REPUBLIKA.CO.ID, AKARTA - Pengamat perpajakan dari Universitas Pelita Harapan, Roni Bako mengatakan, klub sepak bola dan pemain wajib memiliki NPWP dan membayar pajak kepada negara. Klub dikenakan PPh (pajak penghasilan) badan, sementara pemain dikenakan pajak penghasilan pribadi atau PPh pasal 21 atau.
"Jadi setidaknya ada dua jenis pajak di dalam sepak bola dalam hal ini klub sebagai wajib pajak badan dan pemain sebagai wajib pajak pribadi," kata Roni, Kamis (26/2).

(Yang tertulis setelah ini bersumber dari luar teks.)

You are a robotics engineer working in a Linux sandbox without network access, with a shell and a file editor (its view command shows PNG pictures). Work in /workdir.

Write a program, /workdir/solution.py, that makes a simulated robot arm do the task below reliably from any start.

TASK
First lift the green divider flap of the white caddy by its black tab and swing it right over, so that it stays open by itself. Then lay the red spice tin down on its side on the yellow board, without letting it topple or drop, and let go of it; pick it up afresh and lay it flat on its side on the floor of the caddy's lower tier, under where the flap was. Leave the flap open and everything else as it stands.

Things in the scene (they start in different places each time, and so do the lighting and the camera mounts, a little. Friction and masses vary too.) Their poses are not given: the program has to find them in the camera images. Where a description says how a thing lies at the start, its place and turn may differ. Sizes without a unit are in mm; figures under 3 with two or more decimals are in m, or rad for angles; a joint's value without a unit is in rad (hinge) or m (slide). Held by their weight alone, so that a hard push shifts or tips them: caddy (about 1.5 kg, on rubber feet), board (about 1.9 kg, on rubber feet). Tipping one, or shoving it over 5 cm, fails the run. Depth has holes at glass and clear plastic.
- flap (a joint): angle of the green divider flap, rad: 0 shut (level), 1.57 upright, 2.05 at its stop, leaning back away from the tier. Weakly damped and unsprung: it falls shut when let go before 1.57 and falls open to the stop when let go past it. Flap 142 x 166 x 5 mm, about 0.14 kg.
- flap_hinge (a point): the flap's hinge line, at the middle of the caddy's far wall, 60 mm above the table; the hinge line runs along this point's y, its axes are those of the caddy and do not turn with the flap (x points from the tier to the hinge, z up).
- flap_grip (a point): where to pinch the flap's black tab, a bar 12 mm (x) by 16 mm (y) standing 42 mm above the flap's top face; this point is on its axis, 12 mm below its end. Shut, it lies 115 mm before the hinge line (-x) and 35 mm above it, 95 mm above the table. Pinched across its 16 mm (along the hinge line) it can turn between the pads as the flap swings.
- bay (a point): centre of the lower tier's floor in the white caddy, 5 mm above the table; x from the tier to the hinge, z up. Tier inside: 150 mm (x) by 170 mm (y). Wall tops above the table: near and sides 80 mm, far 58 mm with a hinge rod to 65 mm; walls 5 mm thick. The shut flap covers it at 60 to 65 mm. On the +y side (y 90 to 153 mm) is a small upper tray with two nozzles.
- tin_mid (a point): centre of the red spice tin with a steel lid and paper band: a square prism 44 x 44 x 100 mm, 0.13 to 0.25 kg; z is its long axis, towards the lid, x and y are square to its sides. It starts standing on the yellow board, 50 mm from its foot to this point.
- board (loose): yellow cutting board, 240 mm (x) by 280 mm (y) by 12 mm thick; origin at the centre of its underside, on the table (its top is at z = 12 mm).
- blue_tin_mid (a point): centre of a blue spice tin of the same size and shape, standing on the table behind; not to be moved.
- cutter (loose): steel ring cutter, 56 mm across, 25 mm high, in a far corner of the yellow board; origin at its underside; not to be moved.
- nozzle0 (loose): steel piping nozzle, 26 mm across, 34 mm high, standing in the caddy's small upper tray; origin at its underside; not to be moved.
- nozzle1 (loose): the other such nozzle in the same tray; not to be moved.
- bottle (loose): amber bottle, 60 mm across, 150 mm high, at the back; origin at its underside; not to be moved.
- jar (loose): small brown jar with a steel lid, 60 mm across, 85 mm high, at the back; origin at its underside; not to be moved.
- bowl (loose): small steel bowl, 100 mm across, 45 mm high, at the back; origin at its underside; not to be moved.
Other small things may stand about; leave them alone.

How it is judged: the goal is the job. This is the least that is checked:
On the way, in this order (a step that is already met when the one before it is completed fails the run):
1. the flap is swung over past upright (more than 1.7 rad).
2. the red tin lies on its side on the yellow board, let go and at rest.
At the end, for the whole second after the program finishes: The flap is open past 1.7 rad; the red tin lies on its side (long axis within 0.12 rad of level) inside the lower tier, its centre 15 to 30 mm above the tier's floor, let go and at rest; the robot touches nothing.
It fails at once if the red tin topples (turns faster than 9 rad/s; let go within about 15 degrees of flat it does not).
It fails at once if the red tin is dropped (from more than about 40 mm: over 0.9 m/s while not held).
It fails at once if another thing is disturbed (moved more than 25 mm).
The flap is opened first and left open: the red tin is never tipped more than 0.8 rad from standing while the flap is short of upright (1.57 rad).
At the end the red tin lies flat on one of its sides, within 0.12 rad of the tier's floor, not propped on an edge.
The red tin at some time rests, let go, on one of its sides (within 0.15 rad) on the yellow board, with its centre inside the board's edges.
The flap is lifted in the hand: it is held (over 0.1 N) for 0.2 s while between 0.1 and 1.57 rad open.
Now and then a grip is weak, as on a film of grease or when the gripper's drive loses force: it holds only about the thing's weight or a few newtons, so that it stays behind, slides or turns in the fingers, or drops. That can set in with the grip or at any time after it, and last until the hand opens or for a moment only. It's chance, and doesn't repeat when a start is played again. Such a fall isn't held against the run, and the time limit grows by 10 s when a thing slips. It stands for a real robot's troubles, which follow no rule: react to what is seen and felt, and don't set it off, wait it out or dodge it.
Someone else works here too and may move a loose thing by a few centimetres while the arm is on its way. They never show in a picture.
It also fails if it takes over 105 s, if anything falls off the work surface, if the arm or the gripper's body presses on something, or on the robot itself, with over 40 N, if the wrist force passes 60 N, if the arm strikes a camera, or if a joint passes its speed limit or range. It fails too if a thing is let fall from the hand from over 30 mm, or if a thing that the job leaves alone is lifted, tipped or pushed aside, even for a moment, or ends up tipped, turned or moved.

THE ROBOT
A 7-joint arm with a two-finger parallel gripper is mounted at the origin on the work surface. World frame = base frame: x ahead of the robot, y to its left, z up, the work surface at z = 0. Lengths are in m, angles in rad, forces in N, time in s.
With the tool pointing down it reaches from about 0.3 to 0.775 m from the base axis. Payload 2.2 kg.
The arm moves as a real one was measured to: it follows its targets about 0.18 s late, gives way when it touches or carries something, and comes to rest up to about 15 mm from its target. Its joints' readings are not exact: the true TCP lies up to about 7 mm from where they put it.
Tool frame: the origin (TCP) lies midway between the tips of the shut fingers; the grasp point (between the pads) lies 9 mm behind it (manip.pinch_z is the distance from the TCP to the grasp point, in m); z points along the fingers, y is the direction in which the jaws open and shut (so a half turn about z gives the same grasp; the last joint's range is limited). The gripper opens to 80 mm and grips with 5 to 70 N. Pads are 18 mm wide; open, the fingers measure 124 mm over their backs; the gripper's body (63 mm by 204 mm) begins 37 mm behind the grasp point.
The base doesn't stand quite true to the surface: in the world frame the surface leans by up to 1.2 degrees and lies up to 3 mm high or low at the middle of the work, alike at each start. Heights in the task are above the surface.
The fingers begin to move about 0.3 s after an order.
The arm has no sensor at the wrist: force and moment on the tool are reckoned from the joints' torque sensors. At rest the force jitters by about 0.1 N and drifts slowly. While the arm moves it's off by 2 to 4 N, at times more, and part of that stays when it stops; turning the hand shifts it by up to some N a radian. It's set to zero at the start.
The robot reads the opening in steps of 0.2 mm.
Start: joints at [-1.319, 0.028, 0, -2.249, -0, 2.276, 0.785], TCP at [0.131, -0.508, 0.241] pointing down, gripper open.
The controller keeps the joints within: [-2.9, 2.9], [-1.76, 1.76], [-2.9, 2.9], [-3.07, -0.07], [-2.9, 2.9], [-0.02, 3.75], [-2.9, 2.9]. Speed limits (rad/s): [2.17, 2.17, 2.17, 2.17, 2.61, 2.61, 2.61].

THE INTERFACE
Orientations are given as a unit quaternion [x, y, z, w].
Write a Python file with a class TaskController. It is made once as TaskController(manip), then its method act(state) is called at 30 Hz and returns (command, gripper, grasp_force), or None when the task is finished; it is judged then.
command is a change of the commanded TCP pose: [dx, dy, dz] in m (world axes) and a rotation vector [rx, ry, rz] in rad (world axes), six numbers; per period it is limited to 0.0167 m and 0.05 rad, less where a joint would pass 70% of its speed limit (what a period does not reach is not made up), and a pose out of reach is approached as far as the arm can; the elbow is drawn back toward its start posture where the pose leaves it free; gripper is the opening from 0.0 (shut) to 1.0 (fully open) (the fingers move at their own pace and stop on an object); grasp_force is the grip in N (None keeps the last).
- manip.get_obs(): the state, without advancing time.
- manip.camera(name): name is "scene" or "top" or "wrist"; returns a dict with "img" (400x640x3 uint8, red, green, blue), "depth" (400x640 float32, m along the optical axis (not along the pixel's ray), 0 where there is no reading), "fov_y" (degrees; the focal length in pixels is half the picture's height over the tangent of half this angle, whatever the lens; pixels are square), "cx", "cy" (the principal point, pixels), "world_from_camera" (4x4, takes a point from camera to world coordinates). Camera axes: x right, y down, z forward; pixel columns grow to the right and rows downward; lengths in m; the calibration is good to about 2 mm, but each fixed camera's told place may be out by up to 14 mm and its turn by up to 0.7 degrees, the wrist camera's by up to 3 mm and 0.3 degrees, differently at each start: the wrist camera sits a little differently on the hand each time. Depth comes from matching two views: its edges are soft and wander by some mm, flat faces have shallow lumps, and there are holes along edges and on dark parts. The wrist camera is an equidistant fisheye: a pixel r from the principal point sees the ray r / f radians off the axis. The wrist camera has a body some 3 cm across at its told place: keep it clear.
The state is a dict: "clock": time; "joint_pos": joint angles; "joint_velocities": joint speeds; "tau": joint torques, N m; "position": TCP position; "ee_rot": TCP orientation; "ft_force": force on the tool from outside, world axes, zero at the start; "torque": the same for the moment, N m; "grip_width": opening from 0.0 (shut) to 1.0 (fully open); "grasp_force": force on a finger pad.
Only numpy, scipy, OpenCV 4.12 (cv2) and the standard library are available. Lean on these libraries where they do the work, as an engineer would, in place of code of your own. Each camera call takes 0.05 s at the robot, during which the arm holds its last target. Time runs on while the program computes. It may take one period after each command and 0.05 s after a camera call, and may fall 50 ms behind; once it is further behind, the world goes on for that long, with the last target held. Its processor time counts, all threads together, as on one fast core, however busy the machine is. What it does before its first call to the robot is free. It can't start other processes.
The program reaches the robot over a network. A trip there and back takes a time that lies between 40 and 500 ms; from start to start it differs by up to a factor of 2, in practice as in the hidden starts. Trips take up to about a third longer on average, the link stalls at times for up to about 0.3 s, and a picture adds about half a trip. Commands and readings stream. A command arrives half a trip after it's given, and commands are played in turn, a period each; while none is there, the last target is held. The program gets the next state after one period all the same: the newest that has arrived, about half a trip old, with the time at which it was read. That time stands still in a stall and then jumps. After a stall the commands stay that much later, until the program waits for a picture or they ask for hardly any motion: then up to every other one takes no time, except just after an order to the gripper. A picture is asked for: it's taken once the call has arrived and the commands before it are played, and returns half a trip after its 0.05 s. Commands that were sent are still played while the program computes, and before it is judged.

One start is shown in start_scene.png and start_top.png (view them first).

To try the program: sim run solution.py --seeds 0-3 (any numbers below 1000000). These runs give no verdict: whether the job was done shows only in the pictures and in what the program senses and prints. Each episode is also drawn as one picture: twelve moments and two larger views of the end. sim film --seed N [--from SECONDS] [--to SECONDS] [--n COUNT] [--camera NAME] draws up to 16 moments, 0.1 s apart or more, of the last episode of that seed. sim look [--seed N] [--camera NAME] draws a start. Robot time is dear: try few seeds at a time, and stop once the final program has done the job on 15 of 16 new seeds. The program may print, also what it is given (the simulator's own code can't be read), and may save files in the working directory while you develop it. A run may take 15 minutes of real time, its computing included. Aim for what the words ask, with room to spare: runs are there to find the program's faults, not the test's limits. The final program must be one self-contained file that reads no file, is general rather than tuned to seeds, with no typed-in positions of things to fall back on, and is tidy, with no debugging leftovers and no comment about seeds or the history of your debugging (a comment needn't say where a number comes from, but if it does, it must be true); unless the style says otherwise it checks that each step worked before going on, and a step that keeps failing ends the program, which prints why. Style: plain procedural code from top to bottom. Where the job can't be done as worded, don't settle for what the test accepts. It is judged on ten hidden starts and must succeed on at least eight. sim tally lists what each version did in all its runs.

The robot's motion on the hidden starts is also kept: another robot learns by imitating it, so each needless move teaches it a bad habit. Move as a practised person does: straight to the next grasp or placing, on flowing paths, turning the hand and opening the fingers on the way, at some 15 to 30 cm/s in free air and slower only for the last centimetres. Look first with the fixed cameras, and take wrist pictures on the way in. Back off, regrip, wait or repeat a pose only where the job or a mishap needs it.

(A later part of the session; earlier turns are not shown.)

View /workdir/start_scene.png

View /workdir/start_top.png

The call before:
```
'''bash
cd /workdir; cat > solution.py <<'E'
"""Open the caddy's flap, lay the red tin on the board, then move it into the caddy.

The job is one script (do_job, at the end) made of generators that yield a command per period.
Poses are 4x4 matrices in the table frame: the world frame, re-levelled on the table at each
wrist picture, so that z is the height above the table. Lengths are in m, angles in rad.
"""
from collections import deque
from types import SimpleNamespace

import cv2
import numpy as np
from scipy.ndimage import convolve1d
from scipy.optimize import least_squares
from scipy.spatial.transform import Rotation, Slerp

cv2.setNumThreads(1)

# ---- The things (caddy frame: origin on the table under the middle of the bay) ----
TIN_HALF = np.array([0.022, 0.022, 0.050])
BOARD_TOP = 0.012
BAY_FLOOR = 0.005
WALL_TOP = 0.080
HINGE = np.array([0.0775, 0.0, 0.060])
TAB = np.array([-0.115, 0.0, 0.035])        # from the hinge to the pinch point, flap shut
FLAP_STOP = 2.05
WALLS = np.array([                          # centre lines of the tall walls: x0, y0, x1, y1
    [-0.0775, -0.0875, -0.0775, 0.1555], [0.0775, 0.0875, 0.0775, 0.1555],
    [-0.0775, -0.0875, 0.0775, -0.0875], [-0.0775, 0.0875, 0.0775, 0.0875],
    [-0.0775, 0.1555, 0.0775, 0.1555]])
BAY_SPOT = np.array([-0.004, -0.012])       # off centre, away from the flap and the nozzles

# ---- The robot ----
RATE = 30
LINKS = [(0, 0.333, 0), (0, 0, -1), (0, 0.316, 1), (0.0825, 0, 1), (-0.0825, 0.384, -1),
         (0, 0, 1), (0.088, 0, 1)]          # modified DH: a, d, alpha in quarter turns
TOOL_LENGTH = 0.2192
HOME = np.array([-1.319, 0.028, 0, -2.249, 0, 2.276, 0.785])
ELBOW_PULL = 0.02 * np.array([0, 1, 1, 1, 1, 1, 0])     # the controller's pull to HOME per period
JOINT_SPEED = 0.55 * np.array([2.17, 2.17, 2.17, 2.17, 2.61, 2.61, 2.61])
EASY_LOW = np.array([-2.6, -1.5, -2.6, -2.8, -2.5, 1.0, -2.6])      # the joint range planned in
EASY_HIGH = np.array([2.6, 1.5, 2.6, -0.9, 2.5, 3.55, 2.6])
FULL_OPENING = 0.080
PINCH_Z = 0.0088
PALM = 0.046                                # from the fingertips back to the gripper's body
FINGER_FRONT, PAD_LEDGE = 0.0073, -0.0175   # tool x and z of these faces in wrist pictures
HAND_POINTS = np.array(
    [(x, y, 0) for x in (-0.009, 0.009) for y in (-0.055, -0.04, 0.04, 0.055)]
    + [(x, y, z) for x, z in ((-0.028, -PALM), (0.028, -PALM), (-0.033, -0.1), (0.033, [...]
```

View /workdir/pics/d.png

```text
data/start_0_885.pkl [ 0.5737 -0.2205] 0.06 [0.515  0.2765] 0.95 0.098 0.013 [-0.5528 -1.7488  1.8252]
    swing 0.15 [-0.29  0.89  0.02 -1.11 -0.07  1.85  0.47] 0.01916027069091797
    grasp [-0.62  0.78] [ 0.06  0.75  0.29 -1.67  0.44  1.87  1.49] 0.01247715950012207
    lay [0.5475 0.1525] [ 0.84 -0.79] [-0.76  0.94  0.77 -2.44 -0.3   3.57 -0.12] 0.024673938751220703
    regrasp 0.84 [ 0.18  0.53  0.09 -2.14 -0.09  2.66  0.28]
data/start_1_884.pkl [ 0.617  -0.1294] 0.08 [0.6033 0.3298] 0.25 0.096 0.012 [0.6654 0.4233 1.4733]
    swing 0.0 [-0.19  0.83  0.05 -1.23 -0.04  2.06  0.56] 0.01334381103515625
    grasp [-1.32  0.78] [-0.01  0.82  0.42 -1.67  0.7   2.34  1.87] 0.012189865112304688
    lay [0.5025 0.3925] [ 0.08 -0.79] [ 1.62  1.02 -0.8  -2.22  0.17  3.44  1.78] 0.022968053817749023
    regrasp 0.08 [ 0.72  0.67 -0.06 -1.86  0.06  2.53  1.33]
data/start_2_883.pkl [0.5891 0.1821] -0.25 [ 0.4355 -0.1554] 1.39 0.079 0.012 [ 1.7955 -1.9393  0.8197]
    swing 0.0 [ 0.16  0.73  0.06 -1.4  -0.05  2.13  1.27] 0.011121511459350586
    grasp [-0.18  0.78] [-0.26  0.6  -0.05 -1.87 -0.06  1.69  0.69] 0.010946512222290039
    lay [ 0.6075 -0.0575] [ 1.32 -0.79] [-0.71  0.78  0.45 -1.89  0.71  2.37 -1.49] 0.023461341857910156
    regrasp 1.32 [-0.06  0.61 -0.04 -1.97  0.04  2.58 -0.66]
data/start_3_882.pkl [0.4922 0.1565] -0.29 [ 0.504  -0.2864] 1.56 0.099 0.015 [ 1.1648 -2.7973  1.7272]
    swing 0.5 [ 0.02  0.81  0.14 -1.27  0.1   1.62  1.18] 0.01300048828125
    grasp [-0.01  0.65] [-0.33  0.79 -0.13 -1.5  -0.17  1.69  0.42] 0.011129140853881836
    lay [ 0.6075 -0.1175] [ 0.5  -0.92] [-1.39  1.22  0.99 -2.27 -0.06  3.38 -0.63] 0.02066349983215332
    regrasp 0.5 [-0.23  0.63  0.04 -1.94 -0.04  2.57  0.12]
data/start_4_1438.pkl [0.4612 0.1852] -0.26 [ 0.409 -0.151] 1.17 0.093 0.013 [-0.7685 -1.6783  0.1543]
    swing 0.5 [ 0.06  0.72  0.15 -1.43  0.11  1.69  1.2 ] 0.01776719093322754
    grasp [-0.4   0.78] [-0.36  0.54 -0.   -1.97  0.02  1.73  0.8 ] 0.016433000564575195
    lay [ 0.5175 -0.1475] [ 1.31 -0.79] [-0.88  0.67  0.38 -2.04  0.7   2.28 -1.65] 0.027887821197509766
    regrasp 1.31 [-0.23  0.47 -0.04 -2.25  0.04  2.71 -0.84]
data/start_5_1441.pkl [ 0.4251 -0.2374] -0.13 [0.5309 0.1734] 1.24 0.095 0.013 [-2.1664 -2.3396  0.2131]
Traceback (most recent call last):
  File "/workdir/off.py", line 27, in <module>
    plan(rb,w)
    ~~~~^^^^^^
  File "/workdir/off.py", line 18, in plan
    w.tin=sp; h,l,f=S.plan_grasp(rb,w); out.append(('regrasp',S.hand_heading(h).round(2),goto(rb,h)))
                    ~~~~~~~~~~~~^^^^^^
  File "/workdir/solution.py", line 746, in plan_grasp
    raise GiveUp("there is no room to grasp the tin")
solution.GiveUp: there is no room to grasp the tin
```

Roni mengatakan, bagi perusahaan yang tidak memiliki NPWP badan, bisa terancam pidana. "Sanksi bisa dari berupa denda atas utang pajak sampai pidana," kata dia.
Itu sesuai dengan UU No. 28 Tahun 2007 dengan ancaman pidana penjara paling singkat enam bulan dan paling lama enam tahun. Denda paling sedikit dua kali jumlah pajak terutang yang tidak dibayar dan paling banyak empat kali jumlah pajak terutang yang tidak dibayar.
Hukuman tersebut akan dikenakan kepada penanggung jawab dari klub tersebut. Bisa pemilik klub ataupun manajer.
Roni mengatakan, klub sepak bola dikategorikan sebagai perusahaan atau perkumpulan yang harus membayar pajak karena mendapat penghasilan. Klub juga diwajibkan memotong PPh 21 kepada para pemain saat membayar gaji.
Soal pajak untuk para pemain, sebuah klub harus langsung memungut pajak saat membayarkan gaji pemain. Tarif pajak berbeda-beda. Misalnya, kata Roni, bagi pemain yang memiliki gaji di atas Rp 50 juta per bulan, dikenakan PPh 21 sebesar 10 persen. Sementara kalau di bawahnya dikenakan pajak sebesar 5 persen.
"Sebenarnya sama saja seperti di perusahaan. Kalau kita dapat gaji kan sudah langsung dipotong pajak penghasilan dan kita laporkan melalui SPT (Surat Pemberitahuan)," jelas dia.
Isu mengenai pajak di sepak bola Indonesia memang sedang hangat diperbincangkan. Selama ini baik klub ataupun pemain ternyata lalai dalam membayarkan pajaknya. Beberapa klub dikabarkan tidak memiliki NPWP badan.